You wouldn’t want to waste too many words on her misuse of that antiquated phrase. But since it means a hidden problem, and not a potential disaster apparent to everyone, the defence asks the judge — in this case, a Mrs Justice Theresa May — to take the offence of ignorance into consideration.

Ignorance of the offence that word must cause, at least in vaguely civilised company, is something else and worse. How cosseted from reality must a well-educated 60-year-old be if she cannot comprehend the sheer unthinkability of using it? What does it say about the residual power of a charmed life in the moneyed shires — public school in Dorset, law degree at Oxford, county councillor in West Sussex, Conservative MP for a Devon constituency — to cocoon the smugly privileged in the time warp bubble of empire?

What makes this so damaging for the Tories isn’t the racism itself. We all know we live among millions of racists, albeit the vast majority have learned more caution about their language than the mega-dummy Morris. We assume a good few dozen of those, at the very least, reside on the Tory benches of the Commons and Lords (The Independent has highlighted eight Conservative politicians who have used the phrase).

We also know that Labour has its own problems, particularly with anti-Semitism (though to his credit Ken Livingstone, who prefers to rely on pseudo-historical fact, would never be recorded saying “yid” or, for a more delectably archaic flavour, “kike”).

The shocker here isn’t Morris’ sublime idiocy, which may or may not extend to her nuancing her ritual apology with the traditional “Well, if it’s OK for rappers to call each other by the word...” Who knows, perhaps she’ll atone by performing a spirited Kendrick Lamar medley at the forthcoming Newton Abbott Conservative Association summer fete?
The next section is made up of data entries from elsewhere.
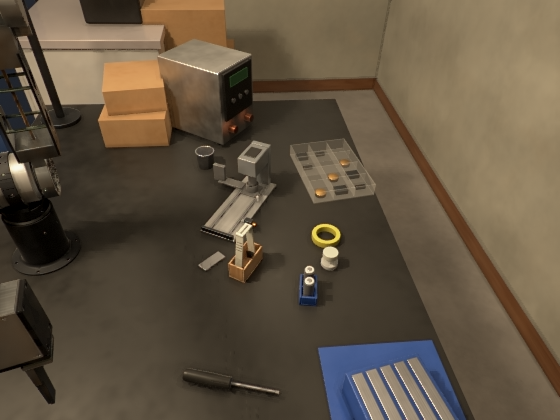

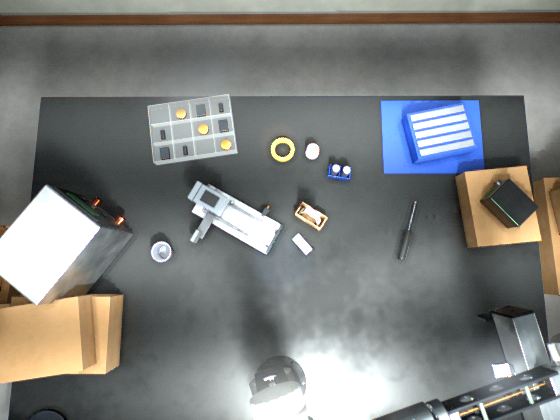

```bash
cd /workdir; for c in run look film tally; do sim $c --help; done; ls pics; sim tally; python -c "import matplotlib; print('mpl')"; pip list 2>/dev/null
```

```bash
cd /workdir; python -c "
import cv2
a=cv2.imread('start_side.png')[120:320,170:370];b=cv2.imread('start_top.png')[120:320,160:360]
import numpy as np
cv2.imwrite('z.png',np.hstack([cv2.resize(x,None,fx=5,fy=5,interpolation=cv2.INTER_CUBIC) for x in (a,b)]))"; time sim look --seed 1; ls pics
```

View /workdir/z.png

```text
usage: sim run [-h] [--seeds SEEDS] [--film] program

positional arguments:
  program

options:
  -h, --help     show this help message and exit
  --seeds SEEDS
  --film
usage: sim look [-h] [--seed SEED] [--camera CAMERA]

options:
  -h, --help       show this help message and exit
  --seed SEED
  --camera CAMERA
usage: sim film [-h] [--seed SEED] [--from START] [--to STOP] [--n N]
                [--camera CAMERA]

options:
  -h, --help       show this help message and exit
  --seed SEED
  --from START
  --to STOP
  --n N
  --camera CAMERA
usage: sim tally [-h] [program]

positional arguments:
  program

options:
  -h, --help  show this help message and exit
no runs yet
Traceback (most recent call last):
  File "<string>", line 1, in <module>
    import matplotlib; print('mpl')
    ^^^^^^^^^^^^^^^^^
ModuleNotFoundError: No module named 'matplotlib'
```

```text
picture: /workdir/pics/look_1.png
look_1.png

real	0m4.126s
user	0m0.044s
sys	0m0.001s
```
What should be ruining the Prime Minister’s first anniversary in Downing Street, after an otherwise smooth and trouble-free year, is the timing and symbolism.

Just as the Tories are widely seen to be reverting to what May labelled the “Nasty Party”, just when their perceived remoteness from and aloof indifference toward the lives of the punters threatens to put Labour in power, along comes Lady Muck from Devon deploying the worst word in the whole wide world like an electoral suicide bomb — and seemingly without much of a clue why grave umbrage is taken.
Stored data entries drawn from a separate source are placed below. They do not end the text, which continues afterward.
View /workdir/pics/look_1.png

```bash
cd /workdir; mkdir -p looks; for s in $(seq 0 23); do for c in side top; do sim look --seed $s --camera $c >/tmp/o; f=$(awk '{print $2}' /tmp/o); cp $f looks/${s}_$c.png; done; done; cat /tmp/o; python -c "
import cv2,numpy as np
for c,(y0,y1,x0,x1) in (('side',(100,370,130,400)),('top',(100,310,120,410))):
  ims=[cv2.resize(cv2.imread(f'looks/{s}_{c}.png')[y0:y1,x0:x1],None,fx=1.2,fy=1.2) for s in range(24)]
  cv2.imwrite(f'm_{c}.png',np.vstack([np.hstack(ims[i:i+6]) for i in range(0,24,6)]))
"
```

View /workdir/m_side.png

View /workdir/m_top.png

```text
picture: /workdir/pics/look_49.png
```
Having learned nothing from the harm Jeremy Corbyn’s protracted ambivalence about disciplining Livingstone did him, May failed to do what ought to have been automatic and instinctive. She should have doled out a life expulsion within 0.0027 seconds of hearing the audio. A slap on the wrist suspension would be a fitting punishment for Bill Cash and John Redwood if, as reported, those two Europhobic beauties heard the word from Morris’ lips without protest.

Every millisecond Morris remains un-expelled goes beyond deepening the impression that the Conservative and Unionist Party is casually, uncomprehendingly and institutionally, racist. It is conceivable that if expelled from the party, Anne Marie Morris may resign from the Commons, thereby triggering a by-election in her constituency. It cements the suspicion that the Prime Minister is such a lethally enfeebled scaredy cat that she doesn’t dare risk a by-election in a seat the Tories took last month with a majority more than 17,000.
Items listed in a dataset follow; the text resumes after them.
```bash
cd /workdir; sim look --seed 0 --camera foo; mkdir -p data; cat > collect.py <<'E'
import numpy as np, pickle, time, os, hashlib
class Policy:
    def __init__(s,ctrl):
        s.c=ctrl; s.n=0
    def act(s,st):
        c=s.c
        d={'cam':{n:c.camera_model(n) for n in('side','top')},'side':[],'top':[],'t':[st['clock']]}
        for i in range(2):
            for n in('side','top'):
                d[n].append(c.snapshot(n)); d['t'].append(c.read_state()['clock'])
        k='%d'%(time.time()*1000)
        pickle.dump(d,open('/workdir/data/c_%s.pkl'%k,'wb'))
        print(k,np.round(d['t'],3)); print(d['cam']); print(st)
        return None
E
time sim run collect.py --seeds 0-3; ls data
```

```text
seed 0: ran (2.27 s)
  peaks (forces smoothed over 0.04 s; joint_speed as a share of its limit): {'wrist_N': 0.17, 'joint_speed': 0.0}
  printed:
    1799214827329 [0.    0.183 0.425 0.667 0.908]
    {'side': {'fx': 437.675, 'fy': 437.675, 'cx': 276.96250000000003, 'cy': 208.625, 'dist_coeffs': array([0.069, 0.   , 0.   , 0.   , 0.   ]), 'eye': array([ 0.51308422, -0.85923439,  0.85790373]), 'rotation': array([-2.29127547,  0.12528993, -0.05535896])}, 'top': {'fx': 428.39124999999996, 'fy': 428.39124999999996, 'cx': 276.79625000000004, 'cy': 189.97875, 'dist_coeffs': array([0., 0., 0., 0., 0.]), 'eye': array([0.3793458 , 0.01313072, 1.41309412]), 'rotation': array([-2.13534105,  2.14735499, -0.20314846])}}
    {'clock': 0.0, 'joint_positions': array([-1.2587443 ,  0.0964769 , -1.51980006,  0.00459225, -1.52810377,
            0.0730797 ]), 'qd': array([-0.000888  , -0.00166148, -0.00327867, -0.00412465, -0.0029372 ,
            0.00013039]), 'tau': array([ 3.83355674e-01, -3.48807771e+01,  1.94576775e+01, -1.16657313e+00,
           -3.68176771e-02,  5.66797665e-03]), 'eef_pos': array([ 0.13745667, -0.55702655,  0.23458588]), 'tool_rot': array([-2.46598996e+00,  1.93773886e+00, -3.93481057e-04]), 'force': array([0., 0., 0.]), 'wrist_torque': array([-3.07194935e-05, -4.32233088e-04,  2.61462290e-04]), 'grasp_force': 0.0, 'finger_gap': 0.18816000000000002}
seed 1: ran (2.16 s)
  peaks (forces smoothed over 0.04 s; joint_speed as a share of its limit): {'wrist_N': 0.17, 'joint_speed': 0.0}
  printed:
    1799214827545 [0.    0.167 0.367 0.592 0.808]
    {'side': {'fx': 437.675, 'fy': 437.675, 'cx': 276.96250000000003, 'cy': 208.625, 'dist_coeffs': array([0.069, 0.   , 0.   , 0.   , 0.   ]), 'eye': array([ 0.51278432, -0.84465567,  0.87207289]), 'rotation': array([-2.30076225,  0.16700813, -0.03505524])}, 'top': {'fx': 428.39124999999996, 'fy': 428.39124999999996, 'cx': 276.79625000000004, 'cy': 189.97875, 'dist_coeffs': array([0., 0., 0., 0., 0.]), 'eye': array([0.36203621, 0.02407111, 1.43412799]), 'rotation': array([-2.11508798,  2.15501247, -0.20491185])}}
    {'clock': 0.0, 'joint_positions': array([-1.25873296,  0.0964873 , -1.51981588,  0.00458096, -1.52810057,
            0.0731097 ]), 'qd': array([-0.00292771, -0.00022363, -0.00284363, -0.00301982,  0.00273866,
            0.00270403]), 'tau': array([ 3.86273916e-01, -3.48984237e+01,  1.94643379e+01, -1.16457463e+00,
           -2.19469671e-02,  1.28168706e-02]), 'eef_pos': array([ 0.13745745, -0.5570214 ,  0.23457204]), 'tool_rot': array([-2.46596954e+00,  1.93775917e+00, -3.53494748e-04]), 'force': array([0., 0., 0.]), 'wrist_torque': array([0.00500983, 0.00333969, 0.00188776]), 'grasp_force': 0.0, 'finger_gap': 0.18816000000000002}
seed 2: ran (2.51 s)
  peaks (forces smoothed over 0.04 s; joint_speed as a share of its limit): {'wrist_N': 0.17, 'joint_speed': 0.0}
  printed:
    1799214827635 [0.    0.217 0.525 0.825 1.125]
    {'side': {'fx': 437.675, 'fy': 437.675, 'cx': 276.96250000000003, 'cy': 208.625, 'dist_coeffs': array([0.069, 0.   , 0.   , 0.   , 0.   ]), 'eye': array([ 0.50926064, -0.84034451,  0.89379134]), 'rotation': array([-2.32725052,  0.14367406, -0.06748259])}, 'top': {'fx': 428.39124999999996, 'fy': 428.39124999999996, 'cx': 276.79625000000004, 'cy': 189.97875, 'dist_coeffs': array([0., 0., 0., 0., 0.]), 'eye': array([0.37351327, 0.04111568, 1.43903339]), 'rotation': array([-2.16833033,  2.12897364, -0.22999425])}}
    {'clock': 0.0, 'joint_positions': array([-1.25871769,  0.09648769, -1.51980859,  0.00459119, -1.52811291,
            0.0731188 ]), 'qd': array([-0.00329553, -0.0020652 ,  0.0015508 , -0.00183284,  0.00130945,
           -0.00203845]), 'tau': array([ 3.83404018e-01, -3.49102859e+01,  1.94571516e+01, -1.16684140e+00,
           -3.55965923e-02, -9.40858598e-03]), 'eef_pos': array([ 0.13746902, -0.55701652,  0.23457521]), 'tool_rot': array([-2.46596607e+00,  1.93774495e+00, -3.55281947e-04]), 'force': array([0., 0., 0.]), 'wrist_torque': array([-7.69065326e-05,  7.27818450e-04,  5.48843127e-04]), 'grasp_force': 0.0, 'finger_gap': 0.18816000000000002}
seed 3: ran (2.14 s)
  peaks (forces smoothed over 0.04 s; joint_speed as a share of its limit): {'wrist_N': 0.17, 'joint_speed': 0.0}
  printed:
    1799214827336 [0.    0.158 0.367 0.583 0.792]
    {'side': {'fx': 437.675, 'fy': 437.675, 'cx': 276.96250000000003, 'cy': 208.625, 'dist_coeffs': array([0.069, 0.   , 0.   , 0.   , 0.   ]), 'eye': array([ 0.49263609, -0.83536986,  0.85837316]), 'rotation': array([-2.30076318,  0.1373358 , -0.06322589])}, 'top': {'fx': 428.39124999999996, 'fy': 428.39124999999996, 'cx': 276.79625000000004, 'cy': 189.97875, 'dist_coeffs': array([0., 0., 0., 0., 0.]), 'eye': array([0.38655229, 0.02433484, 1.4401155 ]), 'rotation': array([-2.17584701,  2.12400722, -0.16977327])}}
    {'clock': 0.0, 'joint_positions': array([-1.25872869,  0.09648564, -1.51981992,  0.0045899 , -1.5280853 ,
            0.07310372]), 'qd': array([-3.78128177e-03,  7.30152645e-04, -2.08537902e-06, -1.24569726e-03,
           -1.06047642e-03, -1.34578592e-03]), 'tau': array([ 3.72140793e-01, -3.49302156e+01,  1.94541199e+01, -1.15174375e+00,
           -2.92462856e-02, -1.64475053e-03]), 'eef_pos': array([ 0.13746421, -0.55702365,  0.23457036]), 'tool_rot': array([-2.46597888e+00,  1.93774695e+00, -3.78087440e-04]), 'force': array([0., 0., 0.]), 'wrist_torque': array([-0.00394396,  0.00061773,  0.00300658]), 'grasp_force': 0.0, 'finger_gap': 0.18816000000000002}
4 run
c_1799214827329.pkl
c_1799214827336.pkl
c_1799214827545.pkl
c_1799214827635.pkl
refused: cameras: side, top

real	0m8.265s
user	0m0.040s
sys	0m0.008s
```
When Ron Atkinson used the word during a football commentary, unaware that his mic was live, ITV instantly fired him. After Michael Richards (Kramer in Seinfeld) aimed it a member of a stand-up audience, he barely worked again. A 19-year-old student, Emily Parr, what with being white and by no means Straight Outta Compton, was summarily evicted from the Big Brother house for using the version ending “ah” as a colloquial greeting. Senescent ex-Corrie actor Ken Morley was thrown out of Celebrity Big Brother for using “negro”.

If you already regarded the Tories as fatally divorced from the mores of the age, consider this. They now need lessons on the lowest common denominator standards of decency from the worlds of football, stand-up comedy and deliberately outrageous reality TV.